Mucho se ha dicho en las apretadas jornadas de este Congreso sobre la inmigración y cuanto, desde el punto de vista legal, de derechos humanos y económicos tiene que ver con ella. Poco podría añadir al debate quien no es experto en la materia, ni conoce a fondo lo que sobre ella hay legislado. Pero afortunadamente, a veces, en este tipo de encuentros, se reserva un espacio para que los creadores que se han interesado en sus obras por la cuestión que nos ocupa, expliquen lo que les ha movido a abordar esta temática y hablen de su experiencia. Que haya encontrado acomodo en ese espacio oportunamente dispuesto por los organizadores se debe, sin duda, a que soy autor de una pieza de teatro titulada Ahlán1, que en árabe significa bienvenido, en la que me ocupo de la emigración clandestina procedente del norte de África. En algunas ocasiones, he tratado asuntos relacionados con la emigración y cuanto de ella se deriva, incluido el feroz desarrollo de los sentimientos xenófobos en buena parte de nuestra sociedad.
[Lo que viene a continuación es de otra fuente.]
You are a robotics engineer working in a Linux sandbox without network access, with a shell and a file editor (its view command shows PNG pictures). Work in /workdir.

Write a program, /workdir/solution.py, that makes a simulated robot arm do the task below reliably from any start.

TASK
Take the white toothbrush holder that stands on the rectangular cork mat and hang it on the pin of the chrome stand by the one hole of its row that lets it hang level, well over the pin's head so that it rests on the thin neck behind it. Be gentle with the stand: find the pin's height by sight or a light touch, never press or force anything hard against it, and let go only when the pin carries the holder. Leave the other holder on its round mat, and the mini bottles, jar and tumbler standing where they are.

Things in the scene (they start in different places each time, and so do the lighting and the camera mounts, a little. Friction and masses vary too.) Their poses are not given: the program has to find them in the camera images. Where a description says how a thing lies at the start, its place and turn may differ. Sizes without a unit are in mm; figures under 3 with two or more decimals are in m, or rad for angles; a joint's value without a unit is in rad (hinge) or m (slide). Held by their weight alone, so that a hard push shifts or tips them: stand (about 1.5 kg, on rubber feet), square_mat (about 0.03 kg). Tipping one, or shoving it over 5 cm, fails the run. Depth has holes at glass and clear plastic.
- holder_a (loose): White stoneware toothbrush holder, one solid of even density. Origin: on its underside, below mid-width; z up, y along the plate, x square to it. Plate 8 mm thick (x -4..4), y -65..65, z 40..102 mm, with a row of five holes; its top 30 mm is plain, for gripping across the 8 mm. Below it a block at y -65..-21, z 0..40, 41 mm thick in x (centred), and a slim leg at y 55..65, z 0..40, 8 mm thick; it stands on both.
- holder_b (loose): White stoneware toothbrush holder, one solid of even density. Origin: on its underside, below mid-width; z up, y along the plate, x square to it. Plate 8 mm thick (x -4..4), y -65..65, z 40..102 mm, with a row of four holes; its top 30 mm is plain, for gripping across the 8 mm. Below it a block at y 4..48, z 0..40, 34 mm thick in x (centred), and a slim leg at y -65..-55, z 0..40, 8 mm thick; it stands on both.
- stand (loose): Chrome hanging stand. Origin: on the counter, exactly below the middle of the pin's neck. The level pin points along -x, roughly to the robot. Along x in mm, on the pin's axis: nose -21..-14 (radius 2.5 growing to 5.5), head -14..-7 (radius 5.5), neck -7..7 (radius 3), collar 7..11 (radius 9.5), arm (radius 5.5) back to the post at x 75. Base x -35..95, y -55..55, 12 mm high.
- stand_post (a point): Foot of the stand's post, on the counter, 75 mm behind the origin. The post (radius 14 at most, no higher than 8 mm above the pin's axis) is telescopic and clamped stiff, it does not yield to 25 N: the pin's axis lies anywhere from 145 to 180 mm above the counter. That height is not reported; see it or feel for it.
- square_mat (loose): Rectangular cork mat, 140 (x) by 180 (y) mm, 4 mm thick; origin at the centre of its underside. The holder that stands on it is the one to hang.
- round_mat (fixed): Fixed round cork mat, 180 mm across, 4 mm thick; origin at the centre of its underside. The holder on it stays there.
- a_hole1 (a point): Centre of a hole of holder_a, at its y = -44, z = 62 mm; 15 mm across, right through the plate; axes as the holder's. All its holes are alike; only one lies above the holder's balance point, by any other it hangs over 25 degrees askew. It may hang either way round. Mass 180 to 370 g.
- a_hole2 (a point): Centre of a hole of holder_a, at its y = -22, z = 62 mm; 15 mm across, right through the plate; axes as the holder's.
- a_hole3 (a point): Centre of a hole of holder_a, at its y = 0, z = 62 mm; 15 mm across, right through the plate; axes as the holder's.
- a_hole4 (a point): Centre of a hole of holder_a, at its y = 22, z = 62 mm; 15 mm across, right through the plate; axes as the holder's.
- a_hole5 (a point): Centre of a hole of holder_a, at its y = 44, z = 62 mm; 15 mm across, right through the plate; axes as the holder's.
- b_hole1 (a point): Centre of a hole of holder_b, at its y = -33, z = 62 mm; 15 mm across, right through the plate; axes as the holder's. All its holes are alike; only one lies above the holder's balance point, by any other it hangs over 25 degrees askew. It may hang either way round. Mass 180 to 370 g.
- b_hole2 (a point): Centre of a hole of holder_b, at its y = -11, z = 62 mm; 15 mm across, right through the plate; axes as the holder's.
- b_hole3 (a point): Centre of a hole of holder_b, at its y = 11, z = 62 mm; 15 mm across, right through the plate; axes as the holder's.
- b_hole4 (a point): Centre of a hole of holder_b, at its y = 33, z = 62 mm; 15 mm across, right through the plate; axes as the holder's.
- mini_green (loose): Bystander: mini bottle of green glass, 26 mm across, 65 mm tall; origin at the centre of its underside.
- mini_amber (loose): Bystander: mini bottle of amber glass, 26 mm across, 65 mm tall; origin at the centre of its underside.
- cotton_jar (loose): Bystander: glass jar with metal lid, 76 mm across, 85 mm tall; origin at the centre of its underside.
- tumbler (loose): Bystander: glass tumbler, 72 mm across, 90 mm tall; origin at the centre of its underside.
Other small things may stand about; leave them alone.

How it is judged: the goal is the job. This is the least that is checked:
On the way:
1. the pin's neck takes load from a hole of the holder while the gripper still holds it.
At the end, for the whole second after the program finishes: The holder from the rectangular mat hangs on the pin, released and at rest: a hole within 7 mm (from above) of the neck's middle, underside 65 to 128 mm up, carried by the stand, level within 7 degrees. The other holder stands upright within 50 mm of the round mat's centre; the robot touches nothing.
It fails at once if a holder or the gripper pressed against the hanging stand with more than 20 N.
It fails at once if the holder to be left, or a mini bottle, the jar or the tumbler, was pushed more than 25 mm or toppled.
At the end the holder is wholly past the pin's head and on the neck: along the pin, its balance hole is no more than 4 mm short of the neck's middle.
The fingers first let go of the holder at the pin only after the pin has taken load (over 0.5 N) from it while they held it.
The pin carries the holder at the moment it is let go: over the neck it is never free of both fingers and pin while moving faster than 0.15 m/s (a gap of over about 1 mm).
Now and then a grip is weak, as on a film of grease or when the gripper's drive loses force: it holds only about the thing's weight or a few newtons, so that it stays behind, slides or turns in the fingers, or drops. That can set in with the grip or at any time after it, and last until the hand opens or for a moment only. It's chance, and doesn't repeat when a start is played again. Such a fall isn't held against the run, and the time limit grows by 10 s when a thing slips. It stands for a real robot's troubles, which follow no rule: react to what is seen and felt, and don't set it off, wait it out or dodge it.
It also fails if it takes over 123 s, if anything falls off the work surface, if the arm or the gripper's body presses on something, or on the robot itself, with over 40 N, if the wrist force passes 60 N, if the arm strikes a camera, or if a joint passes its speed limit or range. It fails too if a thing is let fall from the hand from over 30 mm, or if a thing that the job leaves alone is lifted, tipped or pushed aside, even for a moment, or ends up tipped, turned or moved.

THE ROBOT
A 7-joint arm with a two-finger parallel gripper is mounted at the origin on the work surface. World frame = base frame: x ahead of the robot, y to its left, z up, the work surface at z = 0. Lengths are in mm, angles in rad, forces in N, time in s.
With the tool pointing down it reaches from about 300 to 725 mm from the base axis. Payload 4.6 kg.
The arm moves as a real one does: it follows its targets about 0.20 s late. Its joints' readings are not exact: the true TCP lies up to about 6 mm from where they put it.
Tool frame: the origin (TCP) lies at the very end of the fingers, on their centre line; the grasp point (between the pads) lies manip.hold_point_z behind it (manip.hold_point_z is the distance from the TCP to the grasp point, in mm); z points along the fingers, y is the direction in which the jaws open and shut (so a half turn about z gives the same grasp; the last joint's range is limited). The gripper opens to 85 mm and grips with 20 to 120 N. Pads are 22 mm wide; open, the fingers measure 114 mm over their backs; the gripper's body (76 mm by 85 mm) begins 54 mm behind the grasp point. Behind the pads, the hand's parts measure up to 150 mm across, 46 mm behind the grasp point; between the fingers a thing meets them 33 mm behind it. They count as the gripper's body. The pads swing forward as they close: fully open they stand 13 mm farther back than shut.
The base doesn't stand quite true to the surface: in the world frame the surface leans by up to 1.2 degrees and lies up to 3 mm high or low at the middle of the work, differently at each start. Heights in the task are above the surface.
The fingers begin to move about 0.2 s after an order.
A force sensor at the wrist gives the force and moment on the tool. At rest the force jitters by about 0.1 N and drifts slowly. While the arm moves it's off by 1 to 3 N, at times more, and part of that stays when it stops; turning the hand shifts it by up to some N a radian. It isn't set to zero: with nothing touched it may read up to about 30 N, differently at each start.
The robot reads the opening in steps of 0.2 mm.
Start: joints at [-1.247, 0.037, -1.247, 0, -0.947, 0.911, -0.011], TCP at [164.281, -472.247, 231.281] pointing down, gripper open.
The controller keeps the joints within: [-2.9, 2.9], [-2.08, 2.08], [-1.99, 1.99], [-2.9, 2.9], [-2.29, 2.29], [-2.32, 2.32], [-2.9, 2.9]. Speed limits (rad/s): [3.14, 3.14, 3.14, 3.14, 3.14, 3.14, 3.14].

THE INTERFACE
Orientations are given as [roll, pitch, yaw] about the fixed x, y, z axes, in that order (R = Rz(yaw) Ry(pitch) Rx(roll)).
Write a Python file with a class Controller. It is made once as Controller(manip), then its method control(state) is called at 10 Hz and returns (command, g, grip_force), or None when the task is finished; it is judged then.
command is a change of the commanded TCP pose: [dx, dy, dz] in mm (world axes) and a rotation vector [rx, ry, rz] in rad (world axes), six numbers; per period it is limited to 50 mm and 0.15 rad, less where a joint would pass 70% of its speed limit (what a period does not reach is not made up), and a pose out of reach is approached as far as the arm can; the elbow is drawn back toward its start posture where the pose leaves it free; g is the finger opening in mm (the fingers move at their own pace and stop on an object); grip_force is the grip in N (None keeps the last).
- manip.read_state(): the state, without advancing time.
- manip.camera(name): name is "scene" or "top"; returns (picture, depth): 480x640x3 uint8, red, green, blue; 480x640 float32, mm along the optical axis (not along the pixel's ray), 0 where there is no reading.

En mi producción anterior pueden encontrarse muestras abundantes, pero esta es la primera vez que dedico a ello una obra entera.

He de decir, que mi interés por el tema de la emigración no es reciente. ¿Quién, en España, no ha sido emigrante o no ha tenido entre los suyos, familiares o amigos, quienes han pasado por esa experiencia? En mi caso concreto, desde pequeño supe que en México tenía unos tíos que habían abandonado nuestro país tras el derrumbe republicano al final de la Guerra Civil. Ante la imposibilidad de un pronto regreso, la correspondencia y el intercambio de fotografías, fue, durante más de una veintena de años, el único vínculo que nos unía a ellos. Pero el niño que yo era, testigo del dolor que esa separación causaba entre los adultos, encontraba que aquel exilio forzado no era, en el fondo, tan negativo. Recibidos los españoles con los brazos abiertos por el gobierno del Presidente Cárdenas, el telegrafista Lassala, así se apellidaba mi tío, se había convertido en el Ingeniero Lassala y vivía como jamás hubiera soñado vivir mi padre, también telegrafista, en nuestro país. Mientras nosotros pasábamos penurias y padecíamos otras privaciones propias de la España de postguerra, ellos, allá en México, vivían en un bonito chalé y tenían un carro americano. «Haiga» le llamábamos nosotros. De allí recibí algunos costosos juguetes y otros regalos que me convencieron de que tener parientes en el exilio no era tan malo. Tampoco parecía que fuera malo tenerlos emigrantes. Los pueblos de Asturias y de Galicia estaban llenos de vecinos que, tras saltar el charco empujados por el deseo de prosperar o empujados por el hambre, habían regresado de América tan ricos que dejaban asegurado el futuro de sus deudos más próximos y aún dedicaban parte de su fortuna a obras benéficas. No tenía en cuenta, claro está, que no todos los que se fueron regresaron indianos y que no pocos siguieron arrastrando sus miserias por el continente americano. Cabe recordar aquí el caso de los trabajadores españoles que emprendieron el camino de Europa, huyendo del paro. ¿No era esa mejor decisión, a pesar de las incomodidades que tenían que soportar y de los inconvenientes de enfrentarse a idiomas desconocidos, que seguir en un país depauperado al que todavía no había llegado el desarrollo de los años sesenta, lo que se llamó «el milagro español»?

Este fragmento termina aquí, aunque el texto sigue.